FlightScope: A $500 Microscope Built to Watch Cells in Zero Gravity

The aircraft climbs steeply, then the pilot pitches the nose down into a controlled dive. For about 20 seconds, everything aboard floats. Scientists call it a parabolic flight - the "vomit comet" - and it is one of the most accessible ways to study how living cells behave when gravity disappears. The problem has always been the equipment: commercially available microscopes capable of imaging cells in real time were either too fragile, too expensive, or too inaccessible to researchers outside major space agencies.

A team at Newcastle University in the United Kingdom has changed that calculus. They designed and built FlightScope, a rugged, low-cost microscope derived from an open-source Stanford design, and flew it aboard a European Space Agency parabolic flight campaign. The instrument successfully captured images of living yeast cells taking up fluorescently labeled glucose molecules in microgravity - the first time a purpose-built, community-accessible microscope has achieved this in flight. The research was previously published in npj Microgravity and presented at the 70th Biophysical Society Annual Meeting in San Francisco in February 2026.

What Happens to Cells When Gravity Vanishes

The question driving the project is direct: astronauts on long-duration missions suffer measurable physiological changes, from altered insulin signaling to immune dysregulation. Many of these shifts are assumed to reflect cellular-level responses to weightlessness, but the precise mechanisms remain poorly understood. "We know that astronauts' cellular signaling processes - like insulin signaling - are affected by being in zero gravity," said Adam Wollman, an assistant professor at Newcastle University and the project lead. "But no one had tried to look at this in a simple, stripped-down system."

Existing space-qualified microscopes, such as those aboard the International Space Station, cost hundreds of thousands of dollars, require years of mission planning, and offer limited time for individual experiments. Wollman's team wanted something a researcher at a standard university could build, fly, and use.

Engineering for Chaos

Parabolic flights create microgravity by flying in dramatic arcs - the aircraft repeatedly dives at high speed, producing roughly 20-second windows of weightlessness between periods of elevated g-force as the plane pulls back up. That cycling puts severe mechanical stress on equipment. Instruments vibrate, shift, and face g-forces that can exceed twice normal gravity during the pull-up phases between parabolas.

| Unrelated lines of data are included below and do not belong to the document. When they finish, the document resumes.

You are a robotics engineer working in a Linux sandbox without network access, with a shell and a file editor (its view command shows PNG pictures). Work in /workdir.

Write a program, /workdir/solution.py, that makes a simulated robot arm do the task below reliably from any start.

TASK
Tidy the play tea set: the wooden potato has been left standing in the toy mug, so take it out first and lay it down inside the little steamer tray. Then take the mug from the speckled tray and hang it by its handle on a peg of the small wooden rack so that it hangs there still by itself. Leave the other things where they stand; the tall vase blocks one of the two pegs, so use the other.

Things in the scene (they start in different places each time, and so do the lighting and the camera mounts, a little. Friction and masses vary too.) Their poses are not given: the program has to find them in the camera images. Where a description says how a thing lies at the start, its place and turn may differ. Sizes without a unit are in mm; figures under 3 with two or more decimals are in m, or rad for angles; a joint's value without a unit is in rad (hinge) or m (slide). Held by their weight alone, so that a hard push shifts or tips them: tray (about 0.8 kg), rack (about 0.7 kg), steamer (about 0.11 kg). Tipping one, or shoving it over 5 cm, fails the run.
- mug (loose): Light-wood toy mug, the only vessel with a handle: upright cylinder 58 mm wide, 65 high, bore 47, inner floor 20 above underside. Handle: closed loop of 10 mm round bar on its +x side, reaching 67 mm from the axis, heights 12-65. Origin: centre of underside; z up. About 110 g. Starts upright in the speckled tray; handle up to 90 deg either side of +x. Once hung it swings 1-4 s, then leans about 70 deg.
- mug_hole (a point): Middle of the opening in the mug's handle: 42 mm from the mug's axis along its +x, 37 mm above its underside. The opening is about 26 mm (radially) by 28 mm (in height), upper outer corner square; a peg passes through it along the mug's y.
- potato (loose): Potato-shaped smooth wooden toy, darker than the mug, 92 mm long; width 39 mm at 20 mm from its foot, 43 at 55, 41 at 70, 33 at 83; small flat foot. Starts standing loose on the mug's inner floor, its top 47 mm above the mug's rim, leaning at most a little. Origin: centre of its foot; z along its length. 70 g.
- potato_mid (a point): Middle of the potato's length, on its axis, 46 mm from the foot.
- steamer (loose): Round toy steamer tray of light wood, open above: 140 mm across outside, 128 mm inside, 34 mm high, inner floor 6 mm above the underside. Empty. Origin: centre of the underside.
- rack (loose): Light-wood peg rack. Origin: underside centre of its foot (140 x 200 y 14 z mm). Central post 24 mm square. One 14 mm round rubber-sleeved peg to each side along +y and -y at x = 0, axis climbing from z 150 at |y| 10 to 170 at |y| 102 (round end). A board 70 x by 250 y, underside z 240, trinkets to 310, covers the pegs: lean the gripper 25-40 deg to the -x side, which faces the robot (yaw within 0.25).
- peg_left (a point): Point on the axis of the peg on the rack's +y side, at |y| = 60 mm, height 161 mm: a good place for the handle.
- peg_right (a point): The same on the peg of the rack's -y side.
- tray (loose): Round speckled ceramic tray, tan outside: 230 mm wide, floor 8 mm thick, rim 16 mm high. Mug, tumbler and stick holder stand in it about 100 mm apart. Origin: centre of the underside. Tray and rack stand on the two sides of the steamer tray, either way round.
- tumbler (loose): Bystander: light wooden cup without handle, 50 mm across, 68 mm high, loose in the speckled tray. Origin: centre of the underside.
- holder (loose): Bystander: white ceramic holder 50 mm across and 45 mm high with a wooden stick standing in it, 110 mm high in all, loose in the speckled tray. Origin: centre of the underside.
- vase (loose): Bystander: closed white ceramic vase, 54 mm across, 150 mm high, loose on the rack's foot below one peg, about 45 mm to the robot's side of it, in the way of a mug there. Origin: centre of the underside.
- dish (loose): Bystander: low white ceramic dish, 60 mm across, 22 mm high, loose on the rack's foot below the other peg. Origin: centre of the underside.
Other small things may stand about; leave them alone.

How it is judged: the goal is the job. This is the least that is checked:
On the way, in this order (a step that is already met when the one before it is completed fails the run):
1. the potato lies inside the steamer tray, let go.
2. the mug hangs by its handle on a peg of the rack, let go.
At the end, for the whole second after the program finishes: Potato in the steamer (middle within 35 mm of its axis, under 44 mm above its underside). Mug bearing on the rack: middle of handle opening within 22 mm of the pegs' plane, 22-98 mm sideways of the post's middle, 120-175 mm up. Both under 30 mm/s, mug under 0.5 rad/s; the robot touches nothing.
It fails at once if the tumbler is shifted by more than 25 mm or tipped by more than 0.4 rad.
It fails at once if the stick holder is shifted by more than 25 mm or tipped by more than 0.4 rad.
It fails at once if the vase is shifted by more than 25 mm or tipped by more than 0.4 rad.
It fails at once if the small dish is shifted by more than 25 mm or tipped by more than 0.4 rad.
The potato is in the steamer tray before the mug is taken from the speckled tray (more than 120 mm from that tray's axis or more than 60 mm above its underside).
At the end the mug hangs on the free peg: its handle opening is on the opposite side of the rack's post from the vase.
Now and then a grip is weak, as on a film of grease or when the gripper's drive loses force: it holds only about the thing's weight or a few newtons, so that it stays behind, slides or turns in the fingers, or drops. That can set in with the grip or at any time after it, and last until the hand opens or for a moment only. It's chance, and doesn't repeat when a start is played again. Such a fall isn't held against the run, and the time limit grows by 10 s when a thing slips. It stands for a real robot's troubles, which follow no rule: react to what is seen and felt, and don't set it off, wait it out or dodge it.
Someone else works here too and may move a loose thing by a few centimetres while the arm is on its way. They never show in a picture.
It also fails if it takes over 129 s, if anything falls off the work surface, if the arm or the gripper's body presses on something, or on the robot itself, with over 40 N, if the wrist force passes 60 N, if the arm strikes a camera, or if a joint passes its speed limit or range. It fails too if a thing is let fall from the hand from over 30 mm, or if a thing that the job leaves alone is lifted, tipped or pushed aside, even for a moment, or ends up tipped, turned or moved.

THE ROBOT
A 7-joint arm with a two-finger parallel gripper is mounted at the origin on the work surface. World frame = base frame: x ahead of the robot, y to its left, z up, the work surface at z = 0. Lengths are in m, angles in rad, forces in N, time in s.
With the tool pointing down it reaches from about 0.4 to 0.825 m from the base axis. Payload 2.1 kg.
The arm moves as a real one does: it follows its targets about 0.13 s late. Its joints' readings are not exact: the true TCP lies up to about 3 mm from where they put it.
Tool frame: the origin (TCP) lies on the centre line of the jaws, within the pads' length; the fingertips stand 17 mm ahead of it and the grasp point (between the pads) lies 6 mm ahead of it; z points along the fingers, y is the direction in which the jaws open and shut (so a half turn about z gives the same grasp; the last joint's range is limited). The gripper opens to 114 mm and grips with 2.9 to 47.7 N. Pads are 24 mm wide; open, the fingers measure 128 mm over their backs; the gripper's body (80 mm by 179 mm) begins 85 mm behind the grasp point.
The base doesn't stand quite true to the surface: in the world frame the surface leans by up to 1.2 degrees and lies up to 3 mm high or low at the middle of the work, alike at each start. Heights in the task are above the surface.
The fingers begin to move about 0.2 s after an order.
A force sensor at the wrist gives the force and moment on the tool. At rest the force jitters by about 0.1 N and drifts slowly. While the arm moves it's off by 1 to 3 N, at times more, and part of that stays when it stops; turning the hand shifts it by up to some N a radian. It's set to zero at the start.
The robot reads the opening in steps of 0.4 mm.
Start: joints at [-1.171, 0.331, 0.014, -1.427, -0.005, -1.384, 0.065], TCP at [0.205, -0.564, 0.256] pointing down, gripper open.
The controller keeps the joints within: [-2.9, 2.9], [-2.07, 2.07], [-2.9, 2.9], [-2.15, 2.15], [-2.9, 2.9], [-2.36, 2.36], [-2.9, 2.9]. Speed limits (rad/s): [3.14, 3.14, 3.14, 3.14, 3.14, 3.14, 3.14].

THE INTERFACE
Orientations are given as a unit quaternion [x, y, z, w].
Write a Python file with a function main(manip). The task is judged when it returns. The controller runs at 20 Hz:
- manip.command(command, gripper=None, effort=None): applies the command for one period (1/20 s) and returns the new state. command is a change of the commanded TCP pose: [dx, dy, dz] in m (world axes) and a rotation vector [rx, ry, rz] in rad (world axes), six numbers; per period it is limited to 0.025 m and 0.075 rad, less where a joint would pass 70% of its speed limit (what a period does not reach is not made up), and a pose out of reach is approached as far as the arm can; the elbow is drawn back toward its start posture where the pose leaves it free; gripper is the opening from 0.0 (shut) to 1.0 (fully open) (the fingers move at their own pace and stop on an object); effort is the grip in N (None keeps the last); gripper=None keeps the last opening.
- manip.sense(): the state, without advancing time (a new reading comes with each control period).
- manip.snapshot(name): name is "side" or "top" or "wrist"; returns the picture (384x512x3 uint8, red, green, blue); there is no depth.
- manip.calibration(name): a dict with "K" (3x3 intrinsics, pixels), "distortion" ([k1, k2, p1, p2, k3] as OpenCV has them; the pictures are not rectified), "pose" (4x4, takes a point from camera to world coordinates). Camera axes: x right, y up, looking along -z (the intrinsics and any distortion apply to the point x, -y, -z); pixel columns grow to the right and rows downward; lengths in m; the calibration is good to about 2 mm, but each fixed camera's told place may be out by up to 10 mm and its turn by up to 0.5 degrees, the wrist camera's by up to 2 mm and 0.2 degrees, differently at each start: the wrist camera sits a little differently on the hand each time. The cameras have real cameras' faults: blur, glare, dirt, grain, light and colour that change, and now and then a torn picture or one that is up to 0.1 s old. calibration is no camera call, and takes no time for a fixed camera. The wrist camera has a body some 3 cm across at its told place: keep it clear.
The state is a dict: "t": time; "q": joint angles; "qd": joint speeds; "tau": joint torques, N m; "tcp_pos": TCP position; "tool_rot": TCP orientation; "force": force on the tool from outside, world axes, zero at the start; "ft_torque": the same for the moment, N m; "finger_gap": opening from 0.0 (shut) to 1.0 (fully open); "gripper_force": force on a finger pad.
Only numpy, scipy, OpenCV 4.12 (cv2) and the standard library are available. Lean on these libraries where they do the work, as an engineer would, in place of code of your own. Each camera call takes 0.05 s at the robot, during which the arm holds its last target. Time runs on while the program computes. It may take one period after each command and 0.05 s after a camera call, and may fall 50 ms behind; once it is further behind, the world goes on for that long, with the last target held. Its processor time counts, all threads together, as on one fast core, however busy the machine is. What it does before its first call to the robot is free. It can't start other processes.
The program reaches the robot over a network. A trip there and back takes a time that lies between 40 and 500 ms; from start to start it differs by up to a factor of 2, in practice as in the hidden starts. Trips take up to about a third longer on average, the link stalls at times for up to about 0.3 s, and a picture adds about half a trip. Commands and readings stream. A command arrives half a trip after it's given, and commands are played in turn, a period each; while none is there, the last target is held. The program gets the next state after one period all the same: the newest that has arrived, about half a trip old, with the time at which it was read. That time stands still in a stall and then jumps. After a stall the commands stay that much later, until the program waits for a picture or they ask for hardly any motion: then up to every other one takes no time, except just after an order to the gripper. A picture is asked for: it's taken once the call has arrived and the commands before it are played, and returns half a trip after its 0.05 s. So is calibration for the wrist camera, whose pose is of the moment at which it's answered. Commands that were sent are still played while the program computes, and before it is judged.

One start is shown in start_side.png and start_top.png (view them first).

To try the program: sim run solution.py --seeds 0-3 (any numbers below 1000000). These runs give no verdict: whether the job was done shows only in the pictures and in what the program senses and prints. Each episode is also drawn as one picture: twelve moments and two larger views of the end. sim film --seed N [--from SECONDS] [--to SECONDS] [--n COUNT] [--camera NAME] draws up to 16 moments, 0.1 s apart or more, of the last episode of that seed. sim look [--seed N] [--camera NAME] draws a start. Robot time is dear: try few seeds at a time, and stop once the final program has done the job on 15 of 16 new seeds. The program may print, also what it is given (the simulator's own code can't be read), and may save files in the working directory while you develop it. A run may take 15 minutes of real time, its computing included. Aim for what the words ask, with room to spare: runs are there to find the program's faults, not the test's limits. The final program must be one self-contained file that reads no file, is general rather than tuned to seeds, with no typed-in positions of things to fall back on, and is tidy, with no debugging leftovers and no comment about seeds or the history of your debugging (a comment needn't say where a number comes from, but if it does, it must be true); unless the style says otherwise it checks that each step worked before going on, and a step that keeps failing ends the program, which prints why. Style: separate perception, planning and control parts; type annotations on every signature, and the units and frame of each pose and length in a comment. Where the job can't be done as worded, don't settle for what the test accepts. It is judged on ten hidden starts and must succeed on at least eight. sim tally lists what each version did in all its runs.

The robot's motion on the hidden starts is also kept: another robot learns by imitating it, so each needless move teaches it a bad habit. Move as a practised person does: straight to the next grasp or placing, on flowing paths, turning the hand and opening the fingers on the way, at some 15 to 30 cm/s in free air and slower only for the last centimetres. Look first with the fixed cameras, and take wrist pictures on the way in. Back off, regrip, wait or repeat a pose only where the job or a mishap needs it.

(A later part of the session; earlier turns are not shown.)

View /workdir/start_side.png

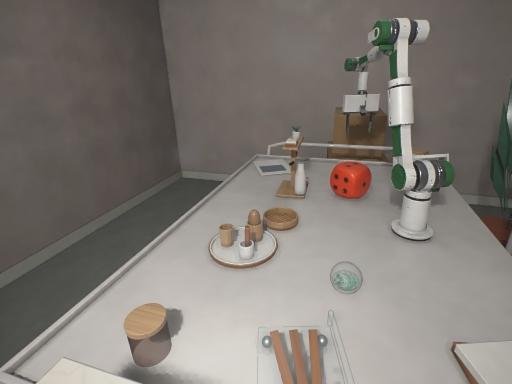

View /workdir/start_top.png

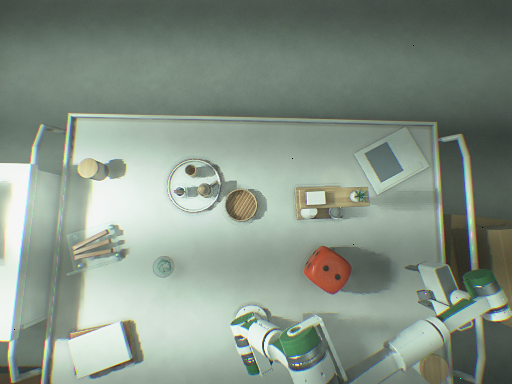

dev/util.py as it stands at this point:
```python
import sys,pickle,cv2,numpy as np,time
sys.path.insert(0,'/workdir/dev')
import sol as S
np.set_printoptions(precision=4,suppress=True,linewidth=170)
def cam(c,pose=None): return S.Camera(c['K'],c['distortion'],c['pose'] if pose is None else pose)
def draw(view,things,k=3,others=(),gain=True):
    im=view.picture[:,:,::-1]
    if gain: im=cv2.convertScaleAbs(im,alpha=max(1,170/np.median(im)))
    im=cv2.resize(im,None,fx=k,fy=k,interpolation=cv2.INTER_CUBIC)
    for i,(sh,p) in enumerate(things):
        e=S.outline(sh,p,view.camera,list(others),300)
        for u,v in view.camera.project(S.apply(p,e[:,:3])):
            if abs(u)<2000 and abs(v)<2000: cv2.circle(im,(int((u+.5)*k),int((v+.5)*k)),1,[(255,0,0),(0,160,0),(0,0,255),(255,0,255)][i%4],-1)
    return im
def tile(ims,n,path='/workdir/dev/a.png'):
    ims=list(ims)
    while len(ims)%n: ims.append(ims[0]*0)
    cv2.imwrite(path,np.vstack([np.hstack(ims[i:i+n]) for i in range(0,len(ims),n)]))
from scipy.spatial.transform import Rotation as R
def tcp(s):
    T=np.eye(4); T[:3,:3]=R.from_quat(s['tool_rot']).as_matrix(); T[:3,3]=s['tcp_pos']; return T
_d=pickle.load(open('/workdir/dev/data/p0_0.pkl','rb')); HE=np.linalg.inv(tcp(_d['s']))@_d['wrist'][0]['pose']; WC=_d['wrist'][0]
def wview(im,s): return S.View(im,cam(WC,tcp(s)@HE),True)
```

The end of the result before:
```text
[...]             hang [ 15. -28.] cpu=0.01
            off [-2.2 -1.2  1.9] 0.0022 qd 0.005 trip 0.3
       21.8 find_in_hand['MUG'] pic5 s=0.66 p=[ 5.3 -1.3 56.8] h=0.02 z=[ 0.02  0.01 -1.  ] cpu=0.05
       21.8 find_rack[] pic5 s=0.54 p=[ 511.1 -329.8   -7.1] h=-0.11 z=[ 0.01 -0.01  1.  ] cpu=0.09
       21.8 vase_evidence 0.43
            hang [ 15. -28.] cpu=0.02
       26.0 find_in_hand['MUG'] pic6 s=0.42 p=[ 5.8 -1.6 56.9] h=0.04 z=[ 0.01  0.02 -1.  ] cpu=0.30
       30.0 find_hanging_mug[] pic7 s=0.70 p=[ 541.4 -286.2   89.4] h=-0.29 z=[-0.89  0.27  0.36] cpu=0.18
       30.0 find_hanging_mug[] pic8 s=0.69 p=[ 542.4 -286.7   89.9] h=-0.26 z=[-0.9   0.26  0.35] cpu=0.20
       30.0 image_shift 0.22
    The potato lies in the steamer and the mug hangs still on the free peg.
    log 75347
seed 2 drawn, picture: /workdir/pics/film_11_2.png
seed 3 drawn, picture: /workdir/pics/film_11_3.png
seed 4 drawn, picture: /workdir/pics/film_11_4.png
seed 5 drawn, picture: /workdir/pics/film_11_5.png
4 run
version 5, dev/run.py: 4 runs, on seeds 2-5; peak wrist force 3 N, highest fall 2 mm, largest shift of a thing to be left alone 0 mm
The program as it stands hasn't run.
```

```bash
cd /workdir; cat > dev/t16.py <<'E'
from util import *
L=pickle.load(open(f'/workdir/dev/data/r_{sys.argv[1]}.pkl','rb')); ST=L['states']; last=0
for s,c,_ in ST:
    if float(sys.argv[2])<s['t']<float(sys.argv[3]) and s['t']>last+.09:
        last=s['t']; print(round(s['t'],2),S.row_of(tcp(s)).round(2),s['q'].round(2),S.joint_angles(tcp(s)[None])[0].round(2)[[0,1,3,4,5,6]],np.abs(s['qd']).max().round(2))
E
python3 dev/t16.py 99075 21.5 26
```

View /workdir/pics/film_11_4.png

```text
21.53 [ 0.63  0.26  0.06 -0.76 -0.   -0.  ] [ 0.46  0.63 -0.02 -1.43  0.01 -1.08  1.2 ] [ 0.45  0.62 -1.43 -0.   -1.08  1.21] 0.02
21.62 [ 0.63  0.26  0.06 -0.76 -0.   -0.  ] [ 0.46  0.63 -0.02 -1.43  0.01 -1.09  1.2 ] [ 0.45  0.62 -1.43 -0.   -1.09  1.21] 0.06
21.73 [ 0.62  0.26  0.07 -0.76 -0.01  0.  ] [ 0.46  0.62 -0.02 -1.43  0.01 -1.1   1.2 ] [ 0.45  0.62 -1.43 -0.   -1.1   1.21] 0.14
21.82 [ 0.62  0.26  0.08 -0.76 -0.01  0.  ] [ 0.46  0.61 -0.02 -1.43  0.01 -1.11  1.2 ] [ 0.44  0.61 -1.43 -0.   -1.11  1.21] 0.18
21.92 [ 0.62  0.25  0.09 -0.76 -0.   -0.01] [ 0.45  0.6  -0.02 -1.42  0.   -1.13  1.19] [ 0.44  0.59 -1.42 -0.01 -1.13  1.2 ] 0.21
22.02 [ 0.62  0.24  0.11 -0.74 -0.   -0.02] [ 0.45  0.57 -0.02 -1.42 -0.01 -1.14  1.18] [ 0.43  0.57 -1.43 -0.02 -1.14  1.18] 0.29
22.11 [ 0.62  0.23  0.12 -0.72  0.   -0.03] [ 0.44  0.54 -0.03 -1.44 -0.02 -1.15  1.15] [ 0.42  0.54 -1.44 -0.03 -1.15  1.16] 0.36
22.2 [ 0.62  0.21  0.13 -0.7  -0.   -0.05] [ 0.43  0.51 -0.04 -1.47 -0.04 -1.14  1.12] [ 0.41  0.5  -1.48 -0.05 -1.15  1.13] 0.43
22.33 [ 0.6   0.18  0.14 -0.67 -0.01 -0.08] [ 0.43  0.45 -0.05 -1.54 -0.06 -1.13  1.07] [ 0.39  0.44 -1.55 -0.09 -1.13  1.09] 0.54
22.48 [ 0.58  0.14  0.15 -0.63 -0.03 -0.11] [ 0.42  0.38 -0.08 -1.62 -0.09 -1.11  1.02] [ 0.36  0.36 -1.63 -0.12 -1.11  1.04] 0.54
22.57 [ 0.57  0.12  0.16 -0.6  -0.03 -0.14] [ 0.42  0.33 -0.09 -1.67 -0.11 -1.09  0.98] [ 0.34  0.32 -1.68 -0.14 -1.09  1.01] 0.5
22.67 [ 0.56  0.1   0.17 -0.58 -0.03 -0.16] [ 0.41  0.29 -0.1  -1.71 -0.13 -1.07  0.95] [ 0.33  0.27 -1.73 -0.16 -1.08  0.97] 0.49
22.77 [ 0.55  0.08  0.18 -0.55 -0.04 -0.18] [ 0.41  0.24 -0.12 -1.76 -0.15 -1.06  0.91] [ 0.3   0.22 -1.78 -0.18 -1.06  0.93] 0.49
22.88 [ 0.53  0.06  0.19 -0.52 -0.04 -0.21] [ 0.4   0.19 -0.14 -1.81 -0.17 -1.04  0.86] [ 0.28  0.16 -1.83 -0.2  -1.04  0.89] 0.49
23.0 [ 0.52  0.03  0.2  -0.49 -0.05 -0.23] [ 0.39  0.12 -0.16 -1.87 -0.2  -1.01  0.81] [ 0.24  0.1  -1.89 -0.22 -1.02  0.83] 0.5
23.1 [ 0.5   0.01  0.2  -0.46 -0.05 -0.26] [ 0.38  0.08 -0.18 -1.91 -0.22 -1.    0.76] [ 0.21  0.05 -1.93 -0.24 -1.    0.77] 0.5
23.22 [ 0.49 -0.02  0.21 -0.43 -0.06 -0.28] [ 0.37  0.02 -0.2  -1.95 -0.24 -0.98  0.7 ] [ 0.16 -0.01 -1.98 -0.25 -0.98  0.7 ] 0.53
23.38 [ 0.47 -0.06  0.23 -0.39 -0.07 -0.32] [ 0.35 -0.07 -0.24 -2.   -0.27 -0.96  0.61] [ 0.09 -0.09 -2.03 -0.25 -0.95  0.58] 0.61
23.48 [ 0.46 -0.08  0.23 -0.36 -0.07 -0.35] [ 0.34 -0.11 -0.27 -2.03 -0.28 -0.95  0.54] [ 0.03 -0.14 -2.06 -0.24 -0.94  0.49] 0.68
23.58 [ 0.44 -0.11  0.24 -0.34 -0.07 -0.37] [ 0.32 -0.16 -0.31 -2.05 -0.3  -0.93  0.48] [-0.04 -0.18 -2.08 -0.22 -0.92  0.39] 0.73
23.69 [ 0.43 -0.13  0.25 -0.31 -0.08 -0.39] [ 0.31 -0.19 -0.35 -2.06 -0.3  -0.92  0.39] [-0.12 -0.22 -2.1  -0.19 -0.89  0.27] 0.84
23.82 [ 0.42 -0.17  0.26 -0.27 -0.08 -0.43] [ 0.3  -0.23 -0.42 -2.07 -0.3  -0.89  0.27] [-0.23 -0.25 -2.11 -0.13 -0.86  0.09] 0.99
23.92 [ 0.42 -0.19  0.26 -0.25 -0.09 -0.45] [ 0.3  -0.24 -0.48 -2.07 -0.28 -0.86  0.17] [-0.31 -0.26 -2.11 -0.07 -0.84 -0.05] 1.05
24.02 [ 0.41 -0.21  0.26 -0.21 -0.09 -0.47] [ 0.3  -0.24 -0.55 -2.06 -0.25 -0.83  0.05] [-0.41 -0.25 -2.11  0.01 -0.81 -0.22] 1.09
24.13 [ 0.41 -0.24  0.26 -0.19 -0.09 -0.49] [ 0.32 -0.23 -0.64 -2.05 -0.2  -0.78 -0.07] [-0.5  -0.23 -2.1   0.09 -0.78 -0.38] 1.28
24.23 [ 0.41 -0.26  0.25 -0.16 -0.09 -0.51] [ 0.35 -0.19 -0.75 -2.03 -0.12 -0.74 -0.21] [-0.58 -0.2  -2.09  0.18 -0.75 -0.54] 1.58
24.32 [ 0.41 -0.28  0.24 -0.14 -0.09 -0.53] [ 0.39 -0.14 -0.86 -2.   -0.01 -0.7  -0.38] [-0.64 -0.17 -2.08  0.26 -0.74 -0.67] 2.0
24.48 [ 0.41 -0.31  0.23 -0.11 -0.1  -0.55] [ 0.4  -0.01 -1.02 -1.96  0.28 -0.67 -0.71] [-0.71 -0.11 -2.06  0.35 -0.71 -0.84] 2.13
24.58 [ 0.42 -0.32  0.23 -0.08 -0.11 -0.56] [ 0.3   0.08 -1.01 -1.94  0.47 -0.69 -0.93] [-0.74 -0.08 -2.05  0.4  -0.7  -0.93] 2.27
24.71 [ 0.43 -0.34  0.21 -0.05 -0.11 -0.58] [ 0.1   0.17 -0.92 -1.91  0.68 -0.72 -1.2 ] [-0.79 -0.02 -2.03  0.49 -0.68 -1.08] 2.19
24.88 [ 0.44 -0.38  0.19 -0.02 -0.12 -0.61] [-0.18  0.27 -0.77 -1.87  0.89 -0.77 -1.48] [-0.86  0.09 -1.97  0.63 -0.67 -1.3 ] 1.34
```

FlightScope addressed these demands with rigid structural mountings, vibration dampeners, and a custom fluid-handling system capable of rapidly switching between experimental conditions during the repeated dive cycles. The team used yeast as a model organism - a workhorse of cell biology that has well-characterized glucose uptake machinery. During the microgravity windows, the microscope captured images of cells internalizing fluorescently tagged glucose. The observations suggested that uptake appeared slower than under normal gravity conditions, though the researchers note this requires further study with larger sample sizes before definitive conclusions can be drawn.

Beyond the Vomit Comet

FlightScope has already traveled further than its first parabolic flight. Wollman took the instrument into Boulby, a working salt mine in the north of England that serves as an analog environment for extraterrestrial conditions. There, colleagues use the mine's extreme isolation to study salt-tolerant microorganisms called archaea - organisms relevant to the search for life in the briny subsurface environments of Mars or Europa.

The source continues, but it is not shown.